A molecular dynamics derived Finite Element Method for structural simulations and failure of graphene nanocomposites

Abstract

The recent rise of 2D materials, such as graphene, has expanded the interest in nanoelectromechanical systems (NEMS). The increasing ability of synthesizing more exotic NEMS architectures, creates a growing need for a cost-effective, yet accurate nano-scale simulation method. Established methodologies like Molecular Dynamics (MD) trail behind synthesis capabilities because the computational effort scales quadratically. The equilibrium equations of MD are equivalent with those of the computationally more favourable Finite Element Method (FEM). However, current implementations exploiting this equivalence remain limited due to the FEM iterative solvers requiring a large number of lengthy force field derivatives and specifically tailored element topologies. This paper proposes a merged Molecular Dynamic Finite Element Method (MDFEM) which does not require the manual derivation of these derivatives.
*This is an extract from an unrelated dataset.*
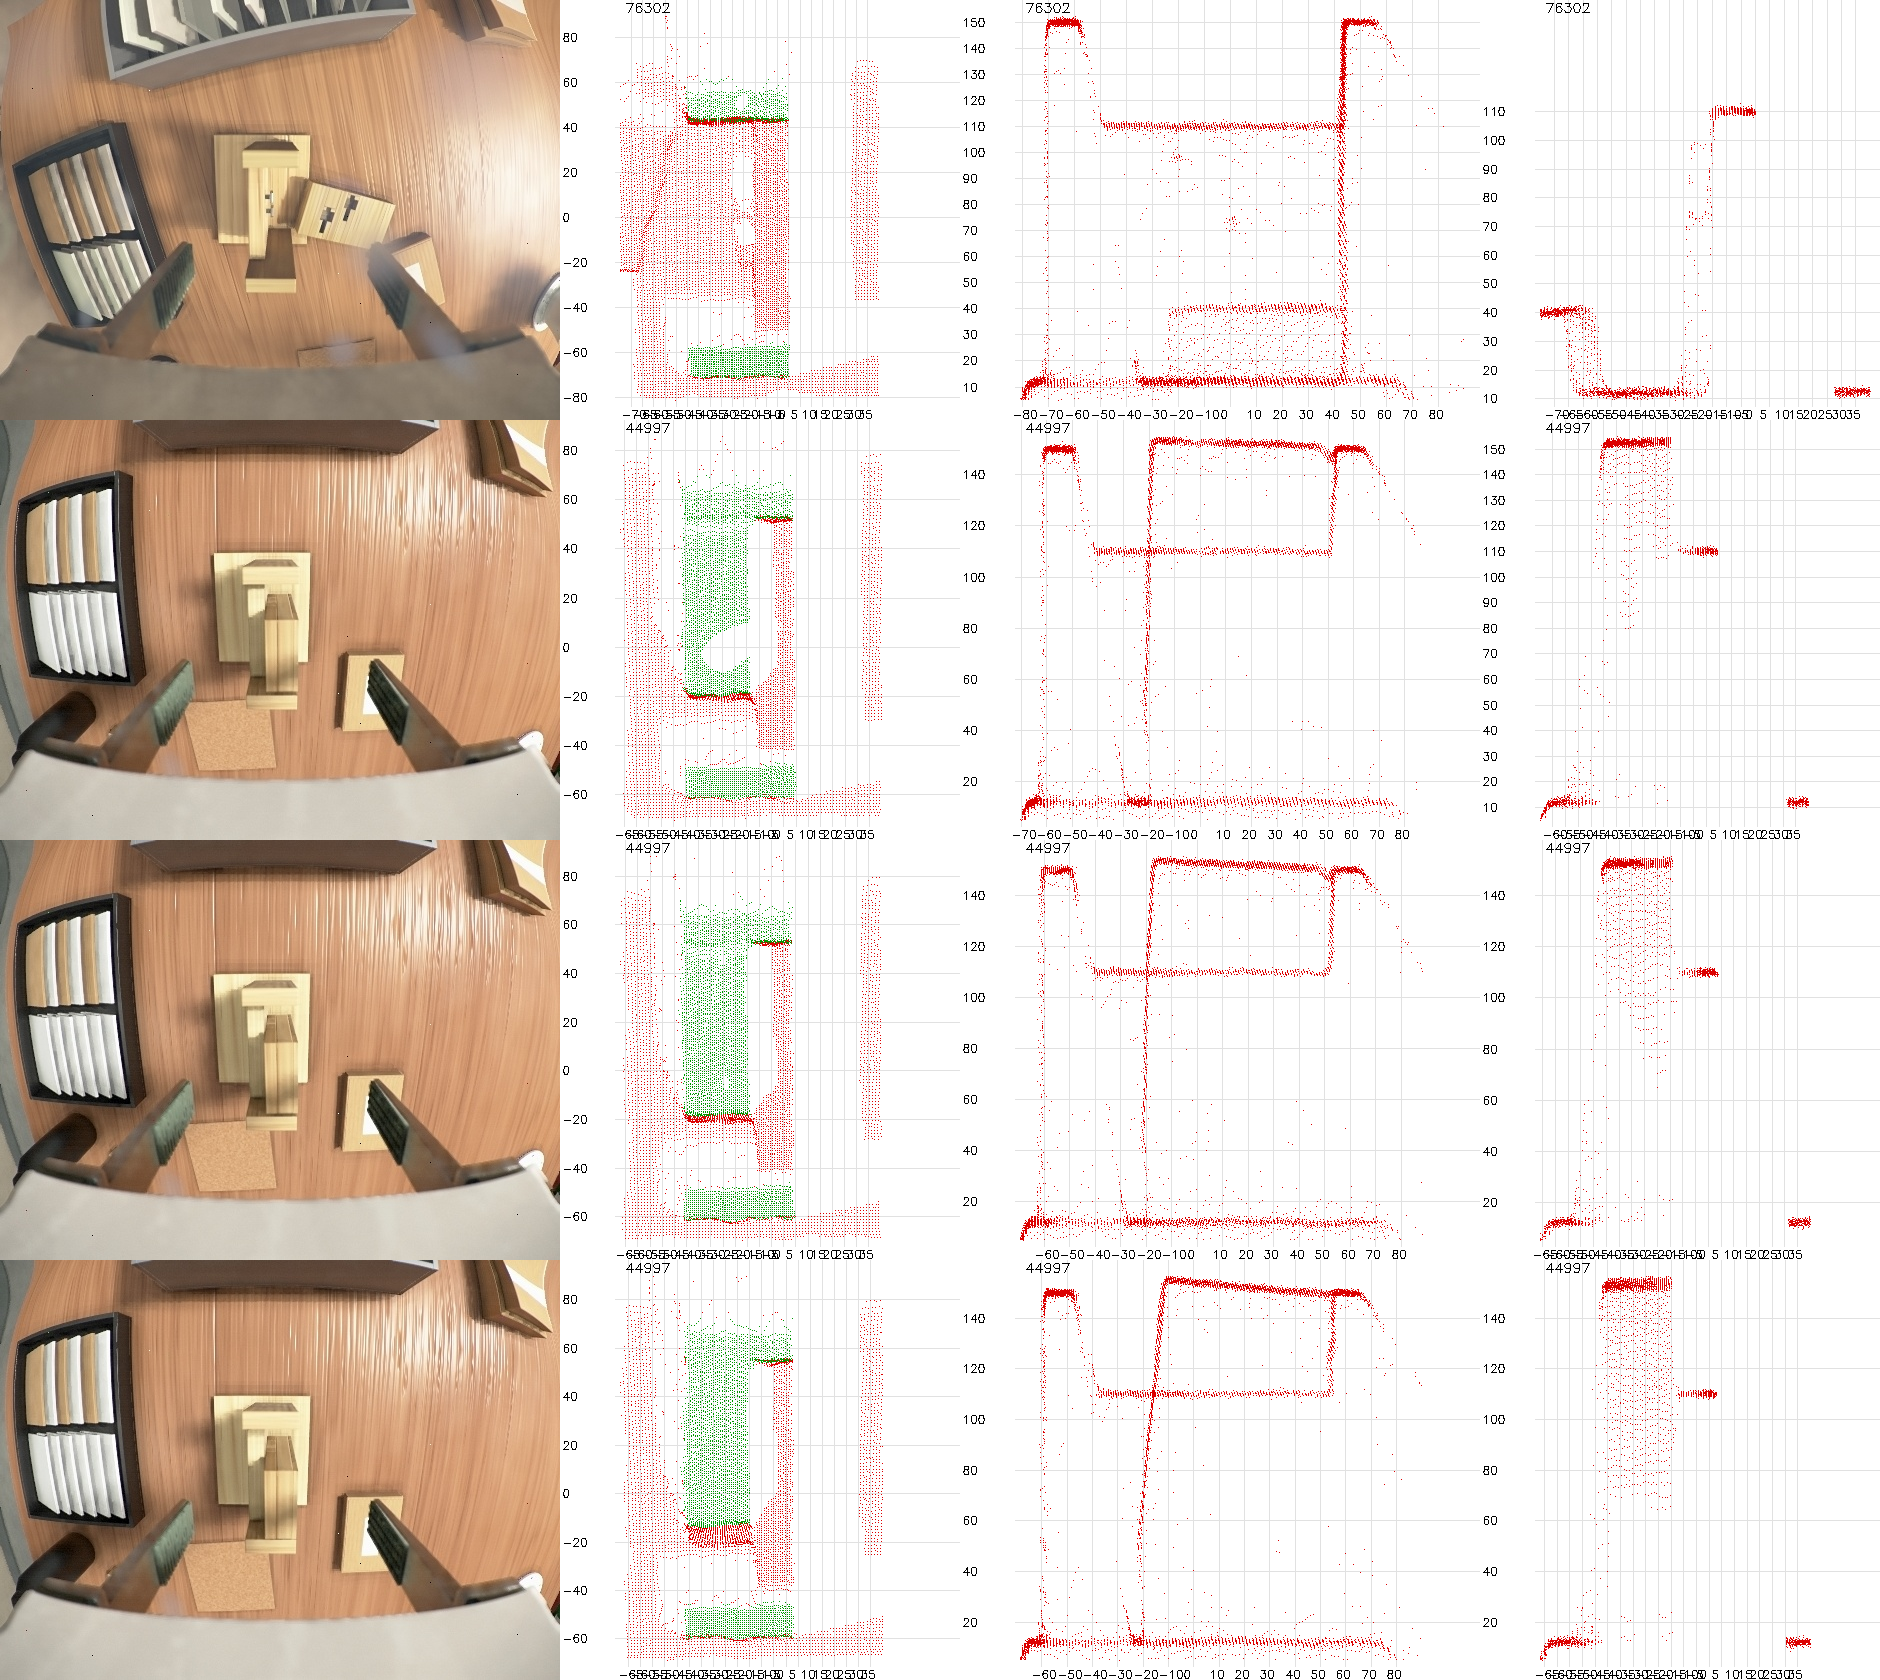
Hence, implementing MDFEM-specific element topologies is straightforwards and thus, different non-linear MD force field potentials can be solved exactly within the FEM, at reduced computational costs. The proposed multi-scale and multi-physics compatible MDFEM is equivalent to the MD, as demonstrated firstly by an example of brittle fracture in Carbon Nanotubes (CNT), and secondly by conformational analyses on Non-Equilibrium initial meshes of Pillared Graphene Structures (PGS).